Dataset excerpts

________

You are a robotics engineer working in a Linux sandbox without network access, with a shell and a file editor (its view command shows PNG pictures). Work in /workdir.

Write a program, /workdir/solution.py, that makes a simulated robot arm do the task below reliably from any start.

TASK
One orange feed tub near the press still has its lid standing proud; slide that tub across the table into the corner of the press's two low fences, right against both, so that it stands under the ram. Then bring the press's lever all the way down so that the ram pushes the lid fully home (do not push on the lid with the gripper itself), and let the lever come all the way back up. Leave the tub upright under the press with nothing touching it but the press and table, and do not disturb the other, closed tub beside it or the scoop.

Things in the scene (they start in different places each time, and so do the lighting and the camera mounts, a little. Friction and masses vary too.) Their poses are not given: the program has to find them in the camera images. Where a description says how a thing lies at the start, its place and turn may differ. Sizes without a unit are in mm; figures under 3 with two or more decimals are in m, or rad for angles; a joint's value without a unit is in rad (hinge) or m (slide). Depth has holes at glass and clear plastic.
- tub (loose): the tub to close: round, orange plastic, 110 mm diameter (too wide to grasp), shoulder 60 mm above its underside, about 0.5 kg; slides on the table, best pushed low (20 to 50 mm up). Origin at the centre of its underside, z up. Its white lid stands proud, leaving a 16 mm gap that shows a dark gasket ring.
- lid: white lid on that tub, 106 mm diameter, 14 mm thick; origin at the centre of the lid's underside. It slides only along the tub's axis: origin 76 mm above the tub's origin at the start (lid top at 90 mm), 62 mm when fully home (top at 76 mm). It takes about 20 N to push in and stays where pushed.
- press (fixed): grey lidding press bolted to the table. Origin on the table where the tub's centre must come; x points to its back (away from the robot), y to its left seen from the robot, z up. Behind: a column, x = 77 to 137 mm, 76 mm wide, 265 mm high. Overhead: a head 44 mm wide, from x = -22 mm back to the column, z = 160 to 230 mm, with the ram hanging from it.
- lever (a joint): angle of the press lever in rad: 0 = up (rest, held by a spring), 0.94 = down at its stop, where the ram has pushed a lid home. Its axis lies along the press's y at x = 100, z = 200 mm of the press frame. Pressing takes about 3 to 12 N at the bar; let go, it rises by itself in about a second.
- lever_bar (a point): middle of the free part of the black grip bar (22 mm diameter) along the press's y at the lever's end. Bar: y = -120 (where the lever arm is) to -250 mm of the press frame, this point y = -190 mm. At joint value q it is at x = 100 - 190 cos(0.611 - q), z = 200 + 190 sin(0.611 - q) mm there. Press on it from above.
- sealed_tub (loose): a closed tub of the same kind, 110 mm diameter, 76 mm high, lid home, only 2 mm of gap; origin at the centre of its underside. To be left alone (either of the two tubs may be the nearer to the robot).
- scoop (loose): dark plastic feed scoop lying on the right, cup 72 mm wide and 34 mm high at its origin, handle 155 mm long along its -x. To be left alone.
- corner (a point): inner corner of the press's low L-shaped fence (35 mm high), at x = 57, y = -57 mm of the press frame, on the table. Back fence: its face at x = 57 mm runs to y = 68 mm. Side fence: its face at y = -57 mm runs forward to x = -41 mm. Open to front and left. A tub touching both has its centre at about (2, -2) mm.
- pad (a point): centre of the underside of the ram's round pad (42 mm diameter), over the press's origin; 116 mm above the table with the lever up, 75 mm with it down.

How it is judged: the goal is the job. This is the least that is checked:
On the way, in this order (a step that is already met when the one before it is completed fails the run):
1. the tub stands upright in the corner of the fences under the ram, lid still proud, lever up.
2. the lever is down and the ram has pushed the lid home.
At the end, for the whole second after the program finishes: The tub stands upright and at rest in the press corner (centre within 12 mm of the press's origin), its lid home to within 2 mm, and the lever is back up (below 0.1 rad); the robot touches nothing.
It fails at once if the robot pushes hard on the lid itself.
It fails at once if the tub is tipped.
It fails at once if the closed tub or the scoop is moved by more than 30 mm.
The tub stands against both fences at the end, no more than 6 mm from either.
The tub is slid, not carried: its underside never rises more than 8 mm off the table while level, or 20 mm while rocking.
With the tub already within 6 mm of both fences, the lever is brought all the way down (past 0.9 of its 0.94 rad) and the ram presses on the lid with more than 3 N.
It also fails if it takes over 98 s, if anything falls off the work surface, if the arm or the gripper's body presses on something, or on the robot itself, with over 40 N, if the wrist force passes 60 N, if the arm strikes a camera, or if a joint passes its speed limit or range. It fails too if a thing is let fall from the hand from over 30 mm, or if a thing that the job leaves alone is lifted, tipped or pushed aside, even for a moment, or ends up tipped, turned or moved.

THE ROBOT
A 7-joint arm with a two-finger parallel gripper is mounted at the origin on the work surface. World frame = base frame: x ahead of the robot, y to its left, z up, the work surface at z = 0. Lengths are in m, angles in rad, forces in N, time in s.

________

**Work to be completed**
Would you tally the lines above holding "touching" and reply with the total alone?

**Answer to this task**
2